The facility is intended to support Oncorus’ chemistry, manufacturing and controls development needs for the supply of clinical-grade viral immunotherapies for investigational new drug (IND)-enabling studies and clinical studies. Oncorus anticipates the first phase of the facility’s buildout will be completed in late 2021, including process development and quality control, with multi-product manufacturing capabilities and full operation commencing in early 2023. Oncorus plans to continue partnering with contract manufacturing organizations to provide additional support and capacity.
Oncorus is advancing a portfolio of intratumorally and intravenously administered viral immunotherapies for multiple cancer indications based on its oncolytic herpes simplex virus (oHSV) platform and synthetic virus platform. The company is currently conducting a Phase I clinical trial of its lead product candidate, ONCR-177, an immunotherapy being developed for multiple solid tumor indications. The company anticipates reporting interim data from this Phase I trial in the second half of 2021 through the second half of 2022.
Oncorus says it plans to nominate its first intravenously administered synthetic virus clinical candidates in the first half of 2021 and its second intratumorally administered oHSV clinical candidate, which will specifically target brain cancer, including glioblastoma multiforme, a malignant tumor affecting the brain or spine, in the second half of 2021.
Lantern Pharma, Califa Pharma in Pact To Launch ADC Program
Lantern Pharma, a Dallas, Texas-based clinical-stage biopharmaceutical company developing precision therapeutics in oncology, has entered into an agreement with Califa Pharma, a La Jolla, California-based pharmaceutical company, to launch the development of its antibody drug conjugate (ADC) program.
Lantern says it will potentially use the patent-protected linker library, conjugation processes and payloads, including its own DNA damage causing compounds, LP-100 and LP-184, for development of ADC-based therapies for a range of solid tumors and blood cancers. In addition, Lantern says it intends to use its artificial intelligence (AI) platform, known as RADR, to help determine the cancer types, targets, and cancer biomarker signatures believed most likely to respond to and benefit from this ADC approach.

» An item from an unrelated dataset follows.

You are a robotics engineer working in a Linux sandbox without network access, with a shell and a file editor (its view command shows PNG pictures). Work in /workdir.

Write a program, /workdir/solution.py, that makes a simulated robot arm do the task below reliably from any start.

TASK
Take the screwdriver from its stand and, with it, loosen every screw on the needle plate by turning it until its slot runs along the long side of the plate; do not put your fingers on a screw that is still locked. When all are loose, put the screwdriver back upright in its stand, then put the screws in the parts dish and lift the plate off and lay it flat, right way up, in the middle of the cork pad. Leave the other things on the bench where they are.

The ADC program will begin immediately (as reported on January 4, 2021) and initially focus on evaluating Califia’s patented linker technologies with DNA-damaging small molecules, LP-100 and LP-184, in select solid tumors. Lantern also expects to use RADR to guide the selection and prioritization of certain tumors and cancer subtypes and also to uncover cancer sub-types, especially in rare tumors and orphan indications.
The company says the ADC development program will be optimizing target indications and design during 2021, with the intent to launch investigational new drug (IND) and clinical programs in 2022. Subject to positive results of the evaluation and early development process, Lantern expects to further a license(s) that cover the intended targets, payloads and linkers to be brought into the clinical development process.
Source: Lantern Pharma
Aprecia, Battelle Enter 3D-Printing Pharma Mfg Partnership
Aprecia Pharmaceuticals, a Blue Ash, Ohio-headquartered specialty pharmaceutical company with a three-dimensionally-printed (3DP) platform, and Battelle, a Columbus, Ohio-based research and development organization, have entered into an agreement to accelerate and expand advanced services in 3DP pharmaceutical manufacturing. The collaboration will be focused on advancing 3DP equipment from clinical supply through commercial scale while increasing manufacturing throughput and efficiency at.